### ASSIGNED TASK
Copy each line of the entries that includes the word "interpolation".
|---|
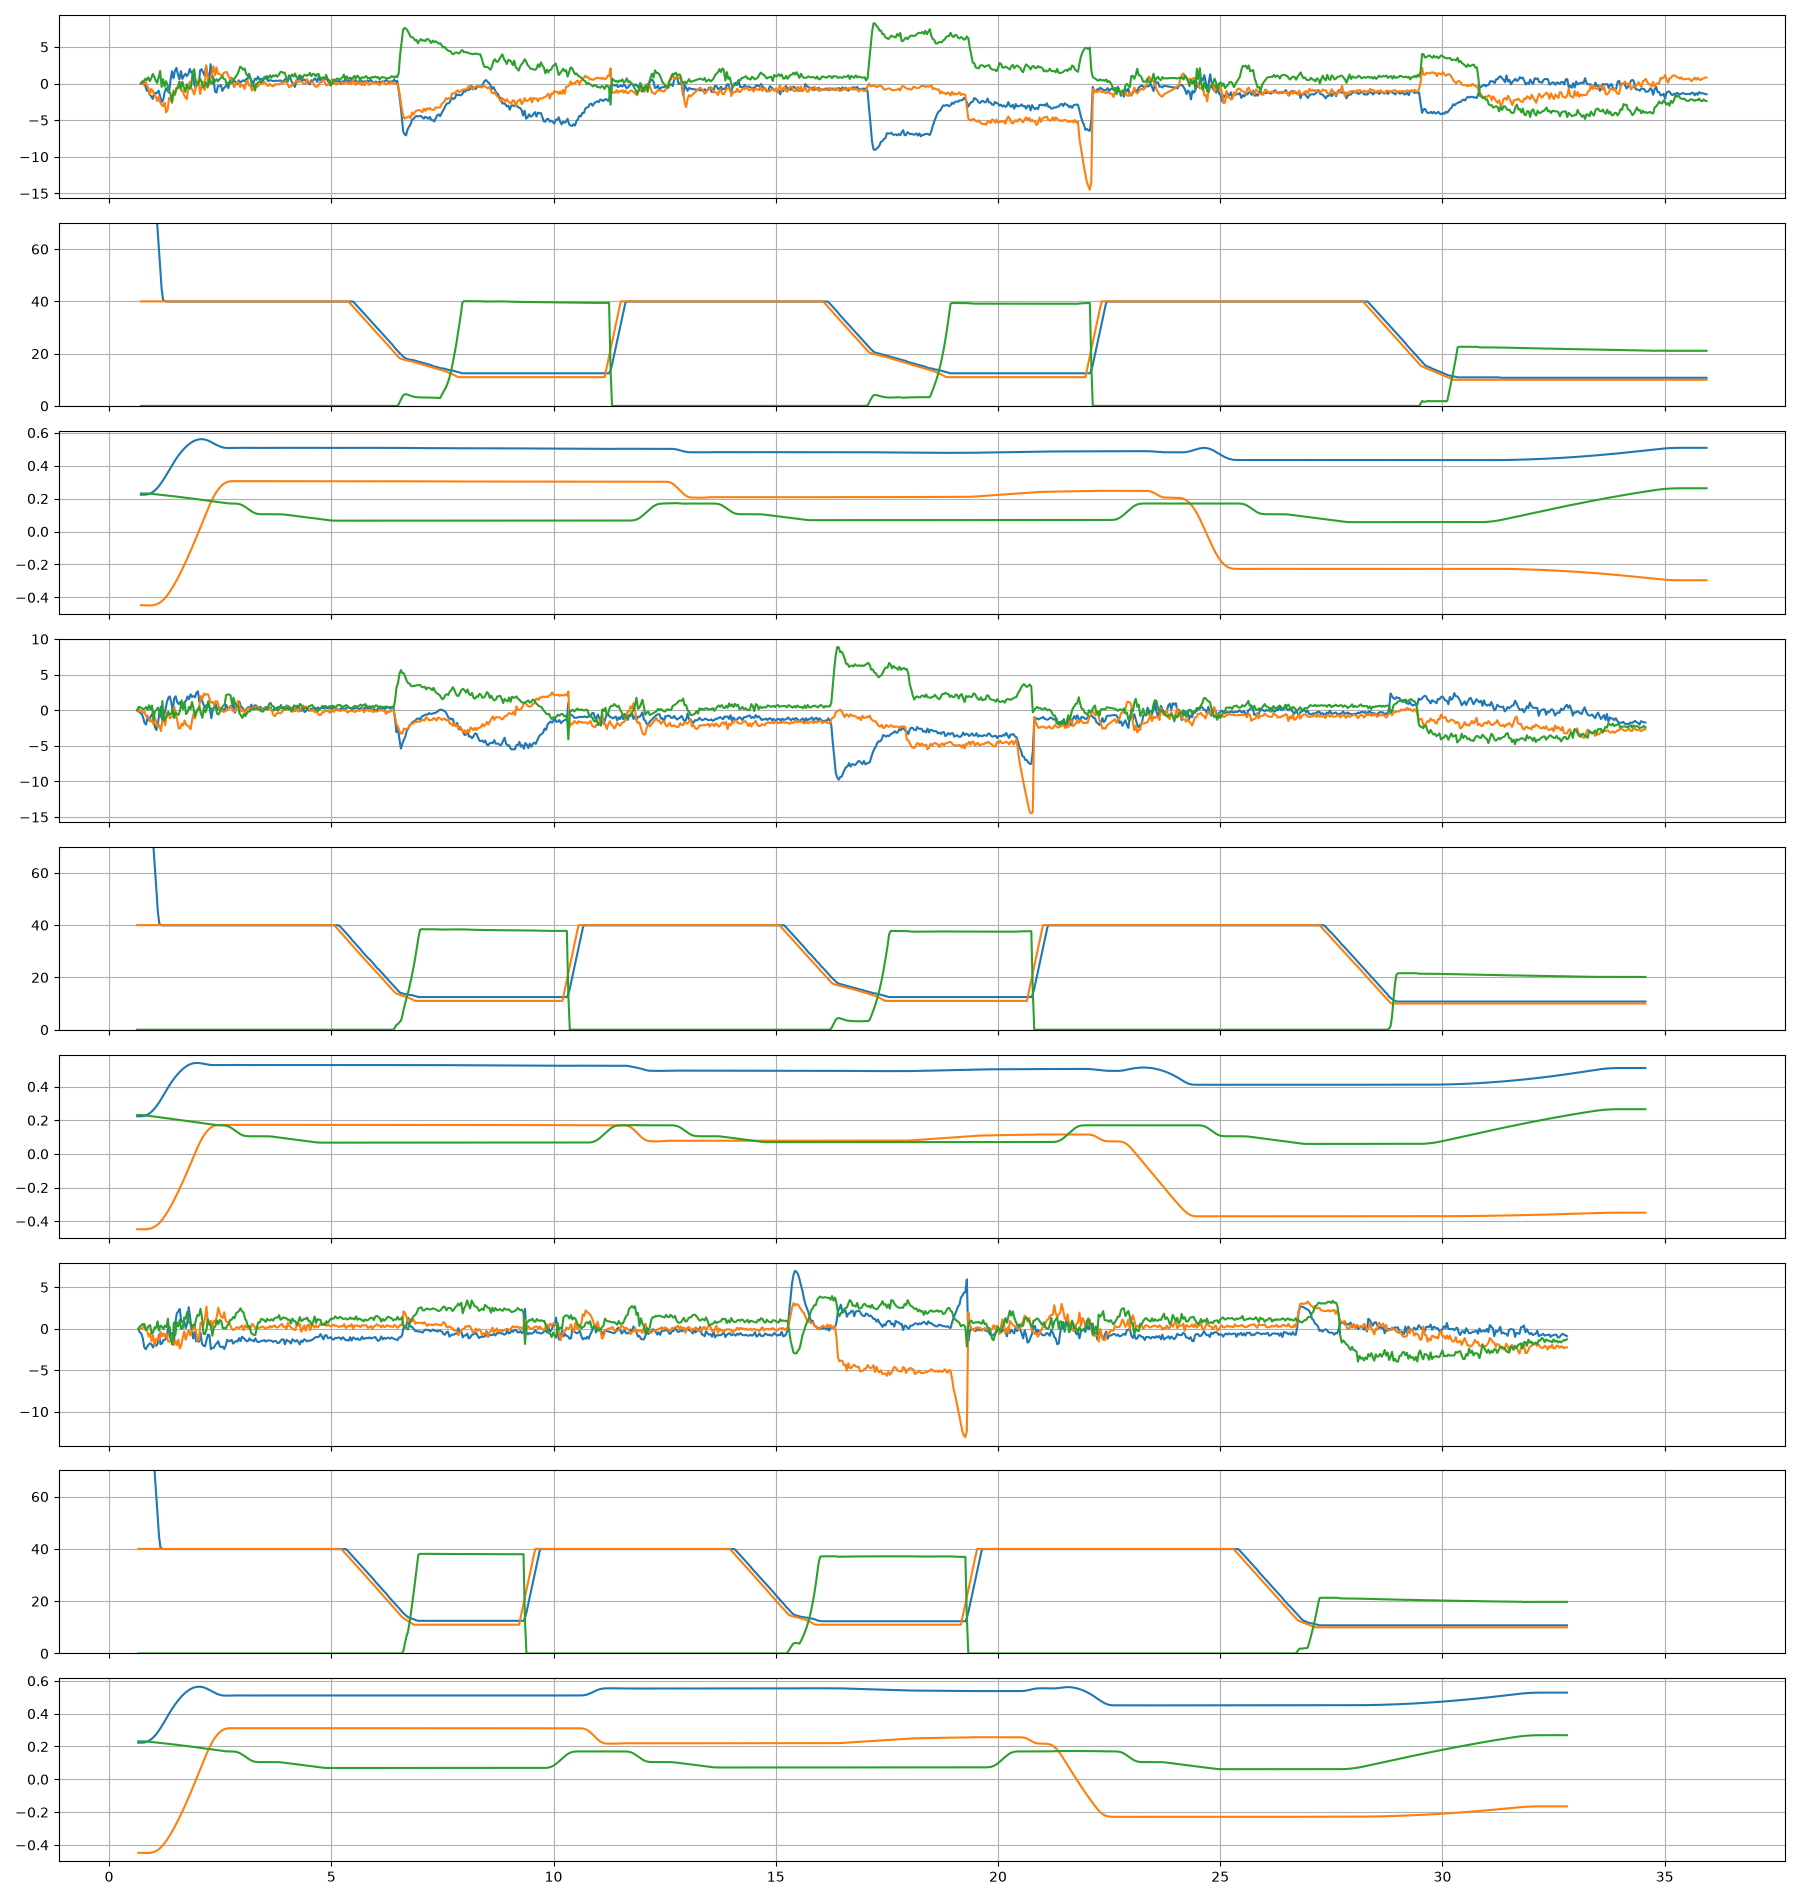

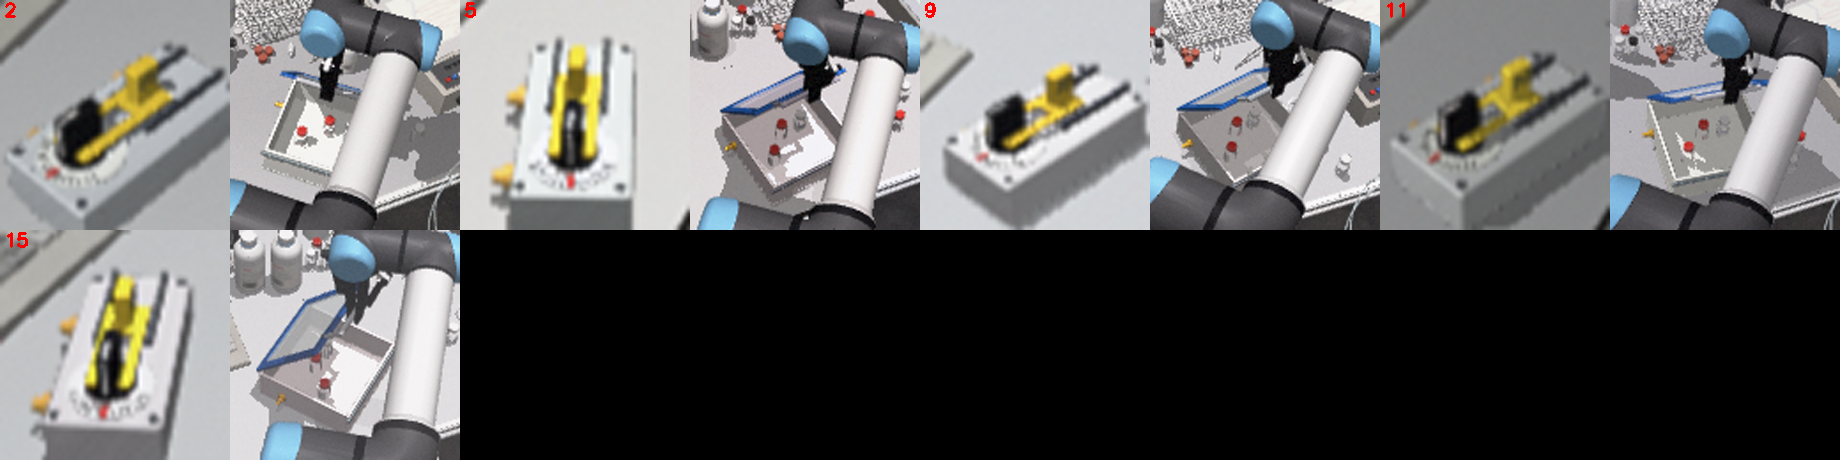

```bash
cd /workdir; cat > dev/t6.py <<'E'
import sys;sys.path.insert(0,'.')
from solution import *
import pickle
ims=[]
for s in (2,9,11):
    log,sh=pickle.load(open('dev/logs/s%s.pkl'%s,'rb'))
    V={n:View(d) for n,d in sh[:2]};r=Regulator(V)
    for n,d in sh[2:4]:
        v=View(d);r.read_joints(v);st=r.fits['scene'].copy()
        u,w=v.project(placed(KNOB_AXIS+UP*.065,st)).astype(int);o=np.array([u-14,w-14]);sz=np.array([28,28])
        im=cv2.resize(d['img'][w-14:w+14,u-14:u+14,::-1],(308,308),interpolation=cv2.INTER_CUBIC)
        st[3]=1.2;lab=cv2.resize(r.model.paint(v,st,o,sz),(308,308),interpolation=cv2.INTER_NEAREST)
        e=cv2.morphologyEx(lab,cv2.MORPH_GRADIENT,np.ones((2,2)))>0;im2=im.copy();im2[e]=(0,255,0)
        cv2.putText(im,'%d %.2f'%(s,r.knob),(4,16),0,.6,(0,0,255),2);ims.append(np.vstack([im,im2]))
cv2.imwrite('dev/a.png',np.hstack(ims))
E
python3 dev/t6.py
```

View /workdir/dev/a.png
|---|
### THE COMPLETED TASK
        im=cv2.resize(d['img'][w-14:w+14,u-14:u+14,::-1],(308,308),interpolation=cv2.INTER_CUBIC)
        st[3]=1.2;lab=cv2.resize(r.model.paint(v,st,o,sz),(308,308),interpolation=cv2.INTER_NEAREST)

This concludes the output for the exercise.